The last thing pastors want is another divisive issue to draw them away from preaching the Word, and it is understandable why some pastors avoid racial reconciliation like a deadly plague or a destructive volcano! Can believers develop an “us and us” versus a “them and us” process for addressing race relations?
The Grace (rather than race) Relations way offers a doctrinally sound, gospel-centered way to encourage believers to grow in our love for God and one another.
The Grace (rather than race) Relations way offers a doctrinally sound, gospel-centered way to encourage believers to grow in our love for God and one another. It is our hope that pastors will come to the Answers Conference prepared to be encouraged to preach the Word in a way that makes disciples of all people groups.
Church doctrinal statements, mission and value statements, communication platforms, new members curriculum, and church discipline processes should clearly communicate sound doctrine, which includes addressing racial reconciliation.
After forty minutes of listening to a man share with me the multiplicity of problems he was experiencing, I must confess that I secretly prayed to God, “Please don’t save this man!” I was counting the hours, days, weeks, and months of counseling this man would require if he got saved! All I wanted to do was simply study and preach the Word!
In a similar way.
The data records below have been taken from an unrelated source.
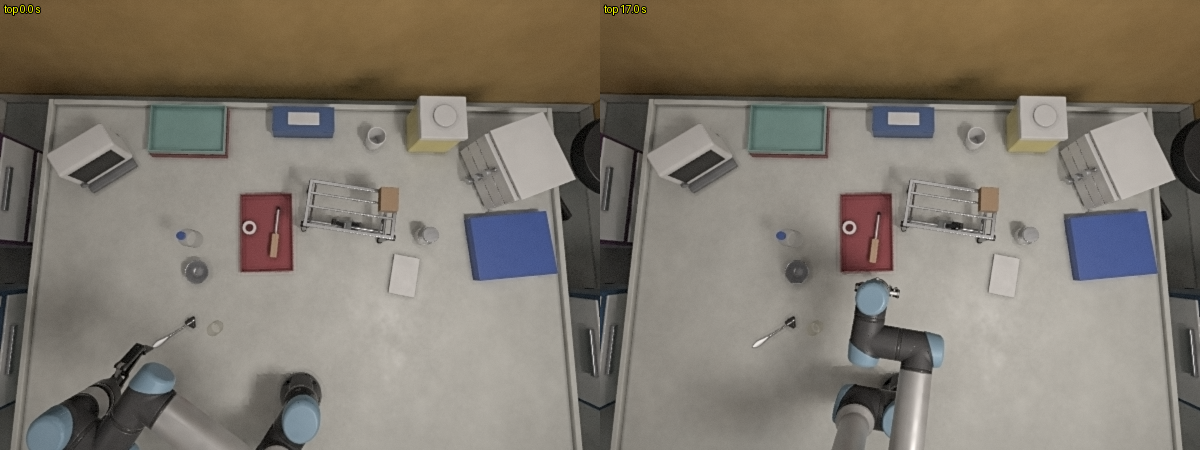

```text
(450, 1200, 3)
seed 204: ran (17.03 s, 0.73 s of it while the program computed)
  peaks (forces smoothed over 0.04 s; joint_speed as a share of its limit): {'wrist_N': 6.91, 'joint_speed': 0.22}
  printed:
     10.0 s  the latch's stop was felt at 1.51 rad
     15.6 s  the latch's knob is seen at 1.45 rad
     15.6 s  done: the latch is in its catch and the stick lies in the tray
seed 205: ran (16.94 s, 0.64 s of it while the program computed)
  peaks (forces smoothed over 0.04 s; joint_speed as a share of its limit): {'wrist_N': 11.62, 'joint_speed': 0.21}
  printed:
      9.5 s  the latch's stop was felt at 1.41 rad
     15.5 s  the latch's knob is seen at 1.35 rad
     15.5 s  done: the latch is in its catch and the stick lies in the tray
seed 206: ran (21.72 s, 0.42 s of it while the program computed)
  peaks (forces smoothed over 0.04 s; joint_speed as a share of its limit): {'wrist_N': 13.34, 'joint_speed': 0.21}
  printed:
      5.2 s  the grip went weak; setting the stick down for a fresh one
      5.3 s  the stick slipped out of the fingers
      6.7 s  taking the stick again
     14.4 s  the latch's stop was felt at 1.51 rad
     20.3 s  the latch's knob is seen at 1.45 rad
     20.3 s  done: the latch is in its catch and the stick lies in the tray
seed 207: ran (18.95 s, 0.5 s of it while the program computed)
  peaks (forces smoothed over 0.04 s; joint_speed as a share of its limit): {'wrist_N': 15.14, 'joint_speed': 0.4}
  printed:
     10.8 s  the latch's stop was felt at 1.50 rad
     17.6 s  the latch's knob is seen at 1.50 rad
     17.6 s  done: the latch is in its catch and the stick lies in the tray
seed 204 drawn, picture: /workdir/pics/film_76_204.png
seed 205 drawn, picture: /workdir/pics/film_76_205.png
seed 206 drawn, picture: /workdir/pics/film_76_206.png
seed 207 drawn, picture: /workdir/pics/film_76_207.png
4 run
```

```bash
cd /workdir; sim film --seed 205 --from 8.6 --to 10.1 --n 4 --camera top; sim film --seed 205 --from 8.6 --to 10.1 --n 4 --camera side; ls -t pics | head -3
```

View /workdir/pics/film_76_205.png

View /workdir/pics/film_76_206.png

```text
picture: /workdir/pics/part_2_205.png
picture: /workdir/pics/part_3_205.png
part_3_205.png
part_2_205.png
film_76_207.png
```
I have heard from numerous pastors about their hesitancy to get into the “racial reconciliation” conversation. I imagine that some might be secretly praying: “Lord, do not increase the ethnic diversity in our church or institution!”
When it comes to the issue of race relations in the US, the voices and views are multiple, the emotions are heated, and the camps are polarized. Where do pastors look for answers to enlighten and encourage God’s people in how to navigate various worldviews and dysfunctional relationships in a God-honoring way?
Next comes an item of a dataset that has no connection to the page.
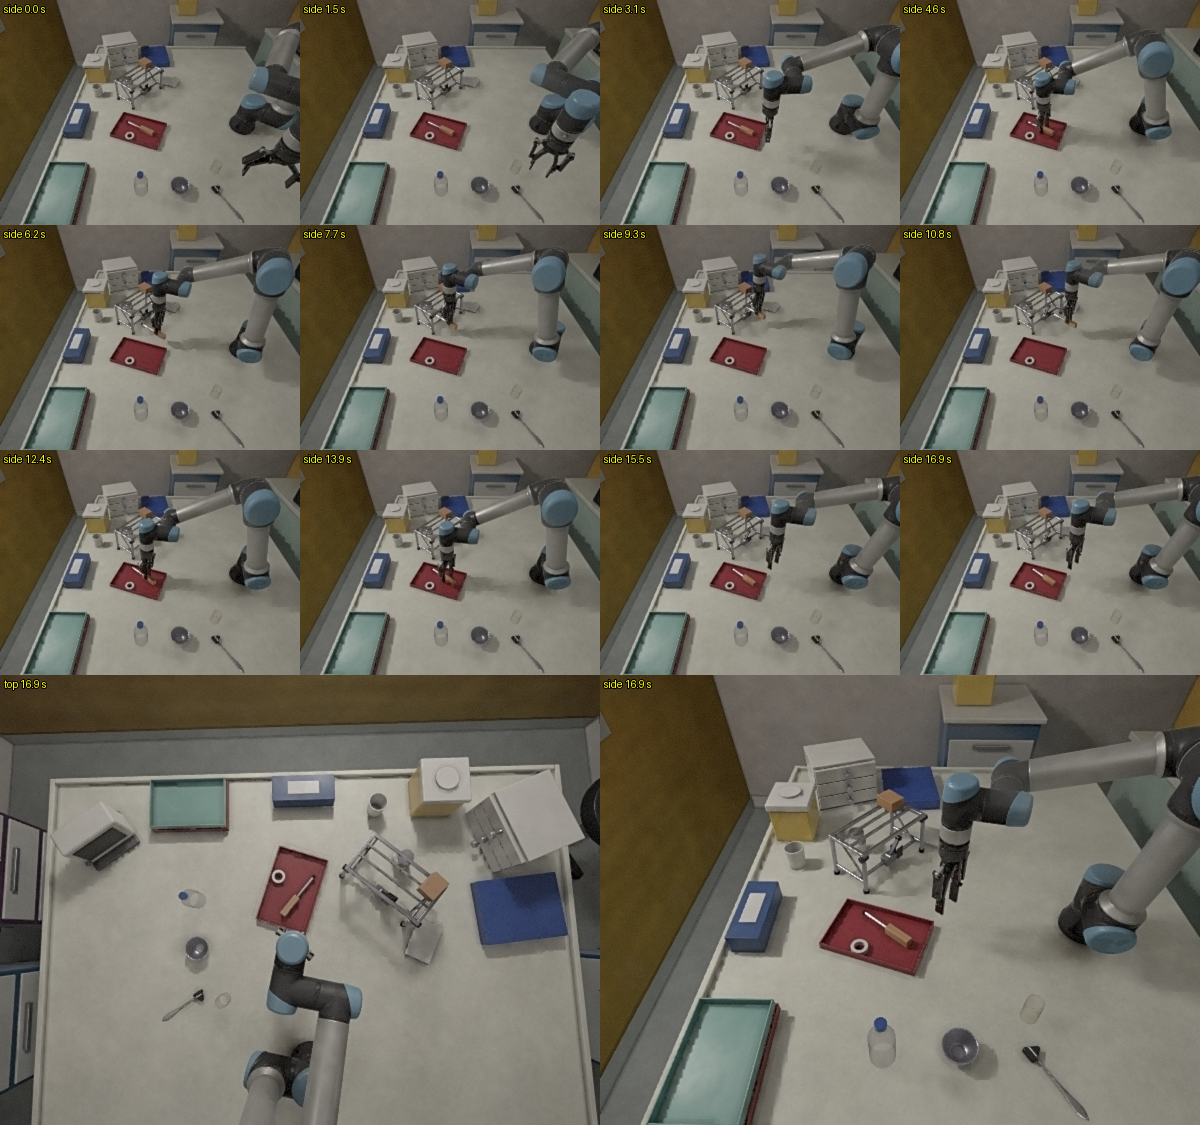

A pastor has an awesome responsibility to speak the mind of God to the people of God, as revealed in the Word of God. We do not simply study the crowd, find out what they want, and give it to them. While the Bible must be applied to the times, it is not to be subservient to the times. Thus, unity across economic, cultural, and ethnic lines should be proclaimed not because it is the latest fad but rather because it is the clear teaching of the eternal Word of God.1
At the Answers for Pastors Conference, we will affirm the biblical teaching that there is only one race, the human race. Furthermore, when one—anyone—repents of their sin and trusts the death, burial, and resurrection of Christ for the forgiveness of sin, that person becomes part of the family of God (Romans 3:23; 5:9; 10:13)! Our thinking, teaching, and living must be grounded in reconciliation, rooted in redemption, and guided by revelation.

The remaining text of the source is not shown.